I work at a place in town that’s a mom and pop shop. This reinforces my small town America good girl sweetness. I am close to the owners and the brother of the owner, who wants to bone me. No biggie. Just sayin.’ I find myself unattractive, but some good looking dudes want to bone me – so that means I’m just bashful and unaware of my hotness. Aw, shucks. I think this stuff, but in a much more verbose way.

I get to work and it gives me time to think. This is both a blessing and a curse. Part of me wants to shut off my brain and get rid of all the thoughts of Shimper. Part of me wants to curl up inside my brain and only spend time with my memories of him. Or wait, no I don’t want that. Oh wait, yeah I do. I don’t know. I think I’m in love! No wait, it’s hunger.

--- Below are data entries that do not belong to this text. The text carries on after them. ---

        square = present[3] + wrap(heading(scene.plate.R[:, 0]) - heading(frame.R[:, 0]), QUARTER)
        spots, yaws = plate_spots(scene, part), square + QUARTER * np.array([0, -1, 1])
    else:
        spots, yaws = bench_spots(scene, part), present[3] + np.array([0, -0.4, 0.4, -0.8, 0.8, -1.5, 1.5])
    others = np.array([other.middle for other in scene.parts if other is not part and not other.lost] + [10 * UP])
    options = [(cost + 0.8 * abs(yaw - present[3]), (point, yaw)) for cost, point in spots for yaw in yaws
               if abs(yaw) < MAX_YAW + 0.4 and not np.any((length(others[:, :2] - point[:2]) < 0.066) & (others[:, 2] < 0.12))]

I have a snack. The snack is chocolate, it’s sweet, like Shimper’s kiss. Oh, what a kiss! My inner goddess does the running man. She’s really good at it. I wish you guys could see it. Oh dang!, and my inner goddess just did the splits!

I’m lost in thought, looking down, when my boss yells, “Olivia!, you have a customer in front of you!” I look up and – oh my! – it’s HIM! Shimper Vague is here, in this store, hot as the sun, wait, hotter than the sun!, and I’m melting in his presence …

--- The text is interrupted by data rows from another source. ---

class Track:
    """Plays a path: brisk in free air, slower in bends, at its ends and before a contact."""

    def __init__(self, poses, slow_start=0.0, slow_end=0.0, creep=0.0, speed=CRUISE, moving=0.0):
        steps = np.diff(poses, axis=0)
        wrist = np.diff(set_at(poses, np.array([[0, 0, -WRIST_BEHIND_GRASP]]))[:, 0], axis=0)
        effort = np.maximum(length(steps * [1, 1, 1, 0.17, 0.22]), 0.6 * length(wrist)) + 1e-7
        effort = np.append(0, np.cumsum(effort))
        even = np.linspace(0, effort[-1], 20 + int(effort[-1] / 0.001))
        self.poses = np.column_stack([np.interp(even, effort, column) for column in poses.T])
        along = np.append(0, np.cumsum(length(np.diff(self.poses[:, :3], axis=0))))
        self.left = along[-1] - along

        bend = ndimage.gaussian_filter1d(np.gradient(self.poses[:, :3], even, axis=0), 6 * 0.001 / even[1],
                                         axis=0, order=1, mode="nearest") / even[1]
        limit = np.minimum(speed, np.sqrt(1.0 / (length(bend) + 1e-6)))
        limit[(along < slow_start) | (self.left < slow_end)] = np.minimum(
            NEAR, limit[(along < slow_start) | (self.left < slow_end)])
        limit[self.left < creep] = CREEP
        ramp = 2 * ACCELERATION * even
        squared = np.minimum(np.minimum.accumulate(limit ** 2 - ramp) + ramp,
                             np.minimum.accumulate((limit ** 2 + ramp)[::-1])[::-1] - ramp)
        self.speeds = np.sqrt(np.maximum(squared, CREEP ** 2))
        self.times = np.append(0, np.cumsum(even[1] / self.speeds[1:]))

“Miss Gasm,” Shimper says. The way he says my name sends shivers down to my hoo-ha. It’s neat-o mosquito. Suddenly I realize, oh, the effect he has on me is sexual! I get it now! At twenty-two years of age, memories of health class come flooding back to me. More importantly, the most poignant line of Kindergarten Cop comes back to me, “Boys have penises, and girls have vaginas.”

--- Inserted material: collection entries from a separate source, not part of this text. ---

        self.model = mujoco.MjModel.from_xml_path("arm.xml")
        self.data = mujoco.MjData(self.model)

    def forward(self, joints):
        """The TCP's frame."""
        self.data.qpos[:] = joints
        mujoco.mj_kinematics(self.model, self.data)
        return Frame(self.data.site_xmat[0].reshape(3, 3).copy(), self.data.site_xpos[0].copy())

Shimper interrupts my revelry with a statement, “Oh, Miss Gasm, I wish I could know what you’re thinking.”
“Oh, just thinking about birds … and bees,” I realize I’m blushing, and my statement has just made me turn the color of the Communist Manifesto. Get it? Cause it’s written by a bunch of red commie bastards! I’m so clever. For once, Shimper seems at a loss for words. I take this opportunity to seize the upper hand, and coolly say, “what can I help you with, Mr. Vague?”
“Some supplies,” he’s recovered his cool so quickly!, “I need some rope, and a board.”
“Ok, the rope is on aisle four … do you need manilla rope? Or nylon? Or polypro?” Mr. Vague’s eyes simmer with heat, with each type of rope I list his eyes go to a new level of smoldering. If I had to compare it to something, I wouldn’t, because I’m bad at that.
“Lead the way …,” Shimper says huskily, quietly, hotly. I feel like Shimper, because I wish I could know what he was thinking! As though he’s reading my mind, he suddenly stops, grabs my hand (and it’s electric! boogie-woogie-woogie!), and begins to speak, “Miss Gasm … I find your knowledge of ropes very … alluring. I have apparently never encountered anyone with knowledge of ropes even though I run in kinky rope-loving circles, and … I have a proposition for you … Have dinner with me tonight at a fancy hotel?”
“I guess you’ve … roped me into dinner,” I say, as I hand Shimper some rope.
“Oh, Gasm.” He says, and something down there is all whoop-whoop!, time to go to party-town!